Tuesday, February 06, 2007

Molecular hopeful monsters?

When I took evolutionary theory as an undergraduate one of the concepts we learned about was that of of a hopeful monster-a radically new form of an organism arising, say by mutation. The hopeful part refers to the idea that these abruptly produced form might be adaptive in it's environment. The prevailing thought today is that this sort of leap probably doesn't happen at least not in the way envisioned by it's proponents.

A recent paper by Joanna Masel in Genetics 172:1985-1991(2006) takes a fresh look at the hopeful monster issue in terms of a model of two types of mutations that she calls "Hopeful monster" mutations and conversely "hopeless monster" mutations. Her use of these terms is crucially different than other uses because they refer to the fitnesses of the mutations rather than to a large phenotypic change. A "hopeful monster" mutation has reduced fitness in most environments but only slightly reduced fitness and may be adaptive in certain rare circumstances if the environment changes. "Hopeless monster" mutations have greatly reduced fitness in all environments.
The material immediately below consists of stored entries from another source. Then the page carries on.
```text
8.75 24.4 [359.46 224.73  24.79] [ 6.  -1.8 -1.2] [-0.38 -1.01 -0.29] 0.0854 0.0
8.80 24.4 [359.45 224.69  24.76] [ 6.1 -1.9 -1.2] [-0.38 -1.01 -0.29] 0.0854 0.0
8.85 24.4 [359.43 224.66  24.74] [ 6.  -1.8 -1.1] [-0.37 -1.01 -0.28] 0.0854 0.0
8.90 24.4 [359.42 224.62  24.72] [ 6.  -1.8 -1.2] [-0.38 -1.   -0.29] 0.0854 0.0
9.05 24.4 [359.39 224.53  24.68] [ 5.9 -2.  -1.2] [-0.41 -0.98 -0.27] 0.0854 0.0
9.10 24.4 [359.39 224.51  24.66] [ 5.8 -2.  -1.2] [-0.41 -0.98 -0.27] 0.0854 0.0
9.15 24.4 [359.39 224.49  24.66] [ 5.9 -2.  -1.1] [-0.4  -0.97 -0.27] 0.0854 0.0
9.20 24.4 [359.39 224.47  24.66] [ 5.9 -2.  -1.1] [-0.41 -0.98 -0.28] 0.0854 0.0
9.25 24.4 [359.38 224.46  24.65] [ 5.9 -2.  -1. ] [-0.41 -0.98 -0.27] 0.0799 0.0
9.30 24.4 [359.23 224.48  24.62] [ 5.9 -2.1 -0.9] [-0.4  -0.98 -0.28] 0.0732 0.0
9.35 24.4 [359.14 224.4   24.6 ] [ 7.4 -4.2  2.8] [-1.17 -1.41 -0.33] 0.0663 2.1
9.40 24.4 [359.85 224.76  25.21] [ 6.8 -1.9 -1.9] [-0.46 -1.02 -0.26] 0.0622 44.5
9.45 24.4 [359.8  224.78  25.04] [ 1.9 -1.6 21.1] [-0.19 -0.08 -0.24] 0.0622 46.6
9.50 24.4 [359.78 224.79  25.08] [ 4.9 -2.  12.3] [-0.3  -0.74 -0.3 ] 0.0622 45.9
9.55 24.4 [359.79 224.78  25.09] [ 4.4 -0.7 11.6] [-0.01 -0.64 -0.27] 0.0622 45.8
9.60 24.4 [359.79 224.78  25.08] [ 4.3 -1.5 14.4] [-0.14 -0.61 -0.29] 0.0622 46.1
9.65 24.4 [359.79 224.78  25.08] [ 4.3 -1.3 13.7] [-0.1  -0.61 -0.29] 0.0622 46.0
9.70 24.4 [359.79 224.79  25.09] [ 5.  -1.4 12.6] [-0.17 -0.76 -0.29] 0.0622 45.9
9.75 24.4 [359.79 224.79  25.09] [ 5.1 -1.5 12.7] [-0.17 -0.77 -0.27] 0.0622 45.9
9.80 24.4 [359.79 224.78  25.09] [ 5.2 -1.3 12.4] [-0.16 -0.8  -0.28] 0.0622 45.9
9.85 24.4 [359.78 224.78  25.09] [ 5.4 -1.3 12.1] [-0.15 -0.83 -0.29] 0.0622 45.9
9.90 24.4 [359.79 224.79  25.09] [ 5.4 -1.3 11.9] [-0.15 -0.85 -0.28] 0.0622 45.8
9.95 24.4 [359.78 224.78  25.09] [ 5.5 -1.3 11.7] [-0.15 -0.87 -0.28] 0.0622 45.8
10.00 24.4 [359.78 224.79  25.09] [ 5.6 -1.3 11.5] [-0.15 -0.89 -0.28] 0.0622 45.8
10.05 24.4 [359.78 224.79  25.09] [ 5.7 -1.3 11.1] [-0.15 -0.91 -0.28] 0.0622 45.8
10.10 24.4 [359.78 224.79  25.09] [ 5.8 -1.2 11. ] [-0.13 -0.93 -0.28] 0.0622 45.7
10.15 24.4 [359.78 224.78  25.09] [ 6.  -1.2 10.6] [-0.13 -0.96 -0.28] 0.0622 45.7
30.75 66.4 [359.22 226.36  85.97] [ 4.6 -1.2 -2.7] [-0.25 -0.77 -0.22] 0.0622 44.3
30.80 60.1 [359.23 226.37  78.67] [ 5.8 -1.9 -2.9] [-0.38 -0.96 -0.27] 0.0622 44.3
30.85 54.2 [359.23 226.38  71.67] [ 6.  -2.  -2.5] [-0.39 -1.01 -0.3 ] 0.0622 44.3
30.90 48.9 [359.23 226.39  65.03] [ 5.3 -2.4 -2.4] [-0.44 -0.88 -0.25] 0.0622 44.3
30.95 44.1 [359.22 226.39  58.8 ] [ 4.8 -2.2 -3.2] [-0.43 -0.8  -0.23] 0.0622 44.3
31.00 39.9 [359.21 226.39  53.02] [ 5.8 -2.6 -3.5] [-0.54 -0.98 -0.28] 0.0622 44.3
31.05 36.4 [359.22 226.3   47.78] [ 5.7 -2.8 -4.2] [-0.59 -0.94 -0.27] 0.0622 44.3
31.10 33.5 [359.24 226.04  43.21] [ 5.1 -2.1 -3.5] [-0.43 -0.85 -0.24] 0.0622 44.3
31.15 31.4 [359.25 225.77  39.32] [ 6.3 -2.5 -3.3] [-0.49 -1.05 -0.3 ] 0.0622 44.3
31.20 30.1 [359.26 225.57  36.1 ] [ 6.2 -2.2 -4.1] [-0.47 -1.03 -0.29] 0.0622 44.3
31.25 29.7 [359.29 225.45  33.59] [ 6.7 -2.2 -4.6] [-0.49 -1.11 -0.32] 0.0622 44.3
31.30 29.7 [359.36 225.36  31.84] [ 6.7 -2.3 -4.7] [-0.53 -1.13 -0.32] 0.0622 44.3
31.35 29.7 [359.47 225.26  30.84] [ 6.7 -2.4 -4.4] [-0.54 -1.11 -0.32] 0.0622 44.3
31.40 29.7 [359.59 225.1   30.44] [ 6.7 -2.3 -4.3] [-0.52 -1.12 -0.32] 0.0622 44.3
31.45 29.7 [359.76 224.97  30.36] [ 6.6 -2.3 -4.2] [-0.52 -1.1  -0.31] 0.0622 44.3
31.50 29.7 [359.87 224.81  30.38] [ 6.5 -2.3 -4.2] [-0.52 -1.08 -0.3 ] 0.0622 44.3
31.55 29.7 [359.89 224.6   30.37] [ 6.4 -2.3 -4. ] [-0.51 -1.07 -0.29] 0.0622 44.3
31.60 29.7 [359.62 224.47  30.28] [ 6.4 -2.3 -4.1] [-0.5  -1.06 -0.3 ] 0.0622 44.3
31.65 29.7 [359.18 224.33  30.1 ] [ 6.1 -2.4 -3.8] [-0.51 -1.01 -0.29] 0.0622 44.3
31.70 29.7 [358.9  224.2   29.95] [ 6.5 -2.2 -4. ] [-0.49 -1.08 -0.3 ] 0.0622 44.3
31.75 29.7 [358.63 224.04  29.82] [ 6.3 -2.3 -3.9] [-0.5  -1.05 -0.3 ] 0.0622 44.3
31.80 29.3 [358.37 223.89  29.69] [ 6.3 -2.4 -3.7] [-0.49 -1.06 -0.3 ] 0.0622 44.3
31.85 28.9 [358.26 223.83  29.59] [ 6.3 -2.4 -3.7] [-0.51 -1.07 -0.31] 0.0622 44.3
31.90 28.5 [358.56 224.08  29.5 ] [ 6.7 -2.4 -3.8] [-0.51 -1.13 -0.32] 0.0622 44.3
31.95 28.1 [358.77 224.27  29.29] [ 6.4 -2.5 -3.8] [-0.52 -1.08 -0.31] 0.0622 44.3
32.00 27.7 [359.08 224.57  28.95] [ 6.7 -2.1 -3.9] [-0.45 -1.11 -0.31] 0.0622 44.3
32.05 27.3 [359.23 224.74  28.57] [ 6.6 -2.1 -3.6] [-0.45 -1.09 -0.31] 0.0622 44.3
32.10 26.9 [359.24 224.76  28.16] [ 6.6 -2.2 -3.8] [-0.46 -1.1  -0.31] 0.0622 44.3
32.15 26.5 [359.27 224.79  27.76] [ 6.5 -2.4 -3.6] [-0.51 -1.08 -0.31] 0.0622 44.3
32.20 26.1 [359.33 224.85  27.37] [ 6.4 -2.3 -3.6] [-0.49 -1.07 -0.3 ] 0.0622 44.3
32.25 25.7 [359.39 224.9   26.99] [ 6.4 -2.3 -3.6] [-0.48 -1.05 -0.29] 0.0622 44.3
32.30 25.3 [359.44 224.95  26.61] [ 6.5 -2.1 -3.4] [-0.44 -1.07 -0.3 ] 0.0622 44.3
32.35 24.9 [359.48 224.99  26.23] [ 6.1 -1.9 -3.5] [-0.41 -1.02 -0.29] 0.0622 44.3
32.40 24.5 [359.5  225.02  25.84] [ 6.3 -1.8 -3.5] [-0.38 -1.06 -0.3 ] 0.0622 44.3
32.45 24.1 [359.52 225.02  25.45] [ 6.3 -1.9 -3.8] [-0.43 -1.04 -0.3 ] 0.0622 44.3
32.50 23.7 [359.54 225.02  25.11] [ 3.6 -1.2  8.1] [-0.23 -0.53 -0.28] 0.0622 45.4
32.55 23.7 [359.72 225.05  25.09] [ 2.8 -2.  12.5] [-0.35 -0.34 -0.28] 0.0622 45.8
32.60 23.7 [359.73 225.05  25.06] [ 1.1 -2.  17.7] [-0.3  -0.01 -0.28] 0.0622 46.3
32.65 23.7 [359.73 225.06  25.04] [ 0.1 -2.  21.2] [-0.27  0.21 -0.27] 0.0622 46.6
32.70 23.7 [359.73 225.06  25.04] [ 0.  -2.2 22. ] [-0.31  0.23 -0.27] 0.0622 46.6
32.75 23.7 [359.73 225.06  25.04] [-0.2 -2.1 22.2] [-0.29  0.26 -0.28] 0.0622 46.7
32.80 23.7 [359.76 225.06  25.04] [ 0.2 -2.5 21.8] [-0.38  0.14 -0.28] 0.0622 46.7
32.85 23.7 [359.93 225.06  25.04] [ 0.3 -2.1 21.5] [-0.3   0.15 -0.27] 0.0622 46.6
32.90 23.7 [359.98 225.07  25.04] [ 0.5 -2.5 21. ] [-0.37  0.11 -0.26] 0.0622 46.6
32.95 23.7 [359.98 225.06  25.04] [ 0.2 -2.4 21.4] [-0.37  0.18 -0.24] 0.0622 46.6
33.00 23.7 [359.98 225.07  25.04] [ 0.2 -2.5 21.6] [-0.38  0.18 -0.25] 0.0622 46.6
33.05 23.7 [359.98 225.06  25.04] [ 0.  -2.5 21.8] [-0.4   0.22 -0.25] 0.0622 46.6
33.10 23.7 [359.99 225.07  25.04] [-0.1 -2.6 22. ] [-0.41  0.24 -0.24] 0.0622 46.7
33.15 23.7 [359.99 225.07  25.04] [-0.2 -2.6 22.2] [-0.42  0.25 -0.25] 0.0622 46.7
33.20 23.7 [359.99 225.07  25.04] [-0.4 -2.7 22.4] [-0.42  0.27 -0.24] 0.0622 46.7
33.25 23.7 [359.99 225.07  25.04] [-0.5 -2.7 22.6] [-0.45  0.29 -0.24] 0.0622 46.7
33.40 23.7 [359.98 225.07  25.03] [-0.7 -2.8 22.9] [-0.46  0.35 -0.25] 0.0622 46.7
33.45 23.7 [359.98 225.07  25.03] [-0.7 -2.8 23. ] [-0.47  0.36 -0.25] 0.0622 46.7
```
Most of the time, both types of mutations ought to decrease in frequency relative to the alleles with the highest fitness in a particular environment. But what about when the population is subject to reduced selection for a time? Various authors cited by Masel have speculated that this sort of reduced selection, or as she terms it "shielding" may lead to a build up of potentially adaptive combinations of mutations when the environment changes and the mutations then become subject to natural selection. But she notes that this idea is controversial; After all if a population is adapted to it's environment then it is unlikely that a mutation will arise that will make it more adaptive.

From the point of view of her model, both sorts of mutations may accumulate when selection is muted or "shielded" but possibly adaptive combinations of "hopeful monster" mutations might be swamped by the fitness effects of hopeless monster mutations.

Masel investigates a simple model of a haploid population and she makes a number of simplifications to make the mathematics tractable, a very common strategy in population genetics. Indeed rather than being just two classes of mutations based on fitness effects it is more likely that there is a broader range of fitness distributions. She also assumes that the shielding or 'hiding' parameter S2 is constant across all mutants. So for instance in terms of selective coefficients, the fitness of a "hopeful monster" allele would be 1-S1*S2 where S1 is a small selection coefficient. For a hopeless monster allele a corresponding fitness would be 1-S2 since she makes the simplifying assumption that when these alleles are lethal. This may seem confusing but if the hopeless monster mutant is lethal then its corresponding selective coefficient when S2 is one is itself 1.0.

Another assumption she makes and one I wonder about is an assumption that environmental change is rare relative to the time scale of genetic drift, something that may not be true for very large populations. However this seems a conservative assumption since large populations are exactly the sort of populations where her model ought to work best, if it is going to work at all.

Her simplified model yields some interesting results. First of all her results suggest a Goldilocks effect with respect to when selection is weakened (S2 <>> 1/U. Again this makes some sort of sense, if most mutations that arise are of the hopeless monster sort, then it should difficult for potentially adaptive mutations to be maintained as part of the variation when selection is weakened.

What is really interesting is that the amount of potentially adaptive cryptic genetic variation that accumulates when selection is shielded is increased as deleterious mutations accumulate when selection is weak. This affect is enhanced, according to her model, for adaptations that might require particular combinations of mutations. She claims this is relevant to theoretical attempts to estimate the rate at which adaptive combinations of mutants might arise, which she sees as significantly underestimating this rate because the do not account for the enrichment of "cryptic" genetic variation when selection is relaxed.

She then discusses some situations where her model's concepts might apply. For instance yeasts have a prion called PSI+ that when it appears, clumps the non prion protein Sup35, depleting this protein. Sup35 is a termination factor for translation so the effect of removing this protein is to cause the ribosome to increase the rate at which it reads through the normal termination site, exposing cryptic variation presumably in the normally untranslated trailer region of the RNA.

It seems to me that good experimental systems might involve domestication especially in animals where domestication often seems to lead to relaxed selection on certain aspects of the phenotype. Presumably the affects of relaxed selection could be investigated in yeast or bacterial systems to mimic the effects of domestication. Her model is also relevant to the concept of preadaptation to which the term exaptation is applied today. She notes that the sort of cryptic variation she discusses can be "coopted" in the same way that a trait adapted for one function is often adapted for another function. Indeed she seems to be arguing for a use of the word preadaptation for populations in which the sort of enrichment of cryptic variation she postulates has taken place.

She also sees her work as relevant to an important theoretical question namely whether or evolvability itself can evolve. In other words perhaps mechanisms that allow populations to tap into hidden variation or otherwise evolve more rapidly might themselves might evolve. Personally I have been skeptical of this sort of thing, but maybe it is worth another look.